As Jeffrey Freedman puts it, “Pharma and medical industry itself is data rich, but insights poor.” His view is that the real shift is not the amount of information available, but the industry’s growing ability to extract usable insight and turn it into faster, more informed action.

Why the Industry Still Struggles to Connect the Dots

Massive streams of interaction data, research signals, physician engagement, patient behavior, and market feedback have existed for years, but without the appropriate tools, extracting useful meaning from them has been painfully slow. The data kept growing; the insight did not.

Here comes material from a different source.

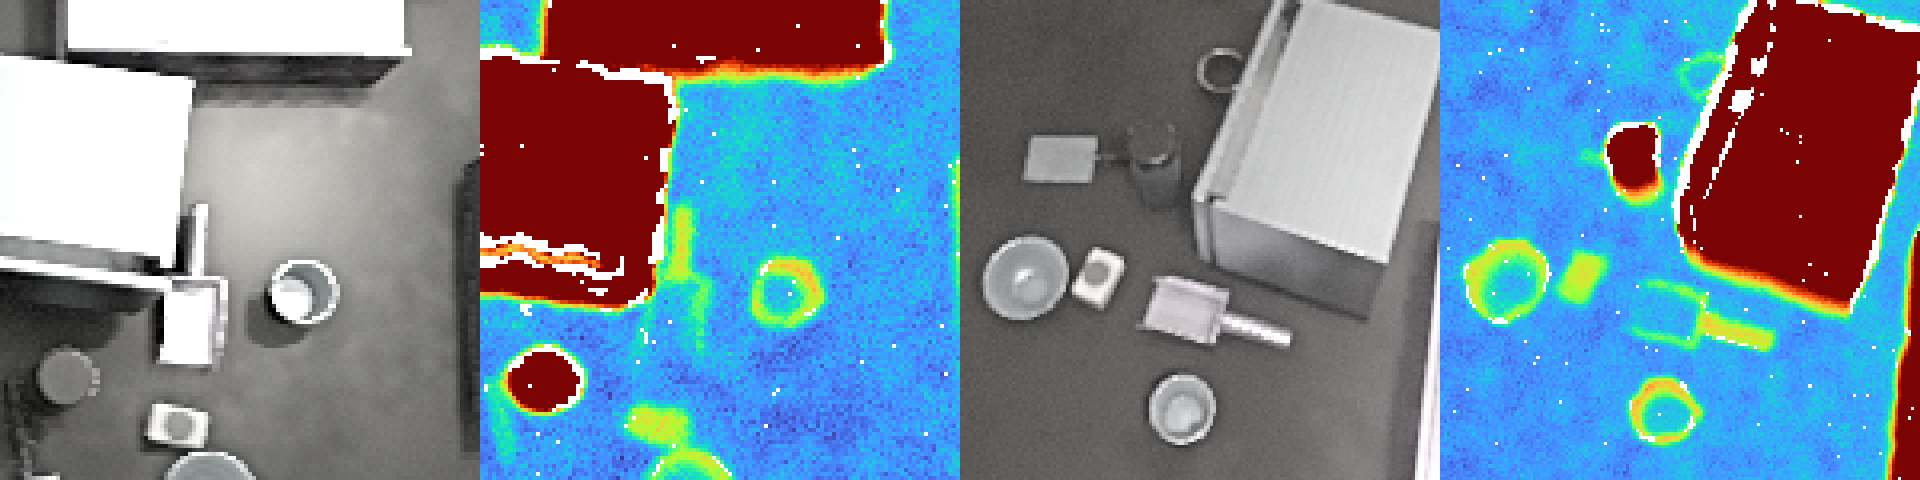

A major part of the problem is fragmentation. Freedman notes that pharmaceutical companies have historically operated across disconnected spreadsheets, regions, teams, and data sets, creating information loss and making global coordination difficult. He diagnoses it bluntly: when employees work off separate spreadsheets and siloed data, “stuff gets lost, right? Stuff isn’t integrated. You don’t know what is happening on the other side of the world.”

Freedman also pushes on a more controversial practice in pharma: the industry’s reliance on direct-to-consumer marketing. He argues that too much money still goes toward patient-facing advertising and not enough toward educating physicians. “I personally believe that a lot more budgets need to be spent on educating physicians,” he says. “We don’t want patients all the time coming to a doctor and saying, ‘I need a GLP-1.’ I want the doctor saying to a patient, ‘You have these issues, let’s talk about how to make you better.'” The bigger issue is not visibility alone, but whether the right medical education is reaching the right people in time to improve patient outcomes.

A Remedy for Pharma’s Insight Deficit

Freedman’s prescription is not more data, but better systems for converting data into action. “You have to know how to ask the right questions,” he says, arguing that AI becomes useful when it helps teams identify the proper physicians, key opinion leaders, institutions, and signals, before turning those findings into the next best action.

That same logic shapes how he sees the future of care. Freedman argues that better insight and faster communication can help move products from bench to bedside more quickly and more affordably, including therapies for rare diseases that were once too expensive to pursue. “We want the cost of medicine to go down,” he says. For him, better technology should reduce noise, accelerate learning, and help doctors make more informed decisions for the patients in front of them.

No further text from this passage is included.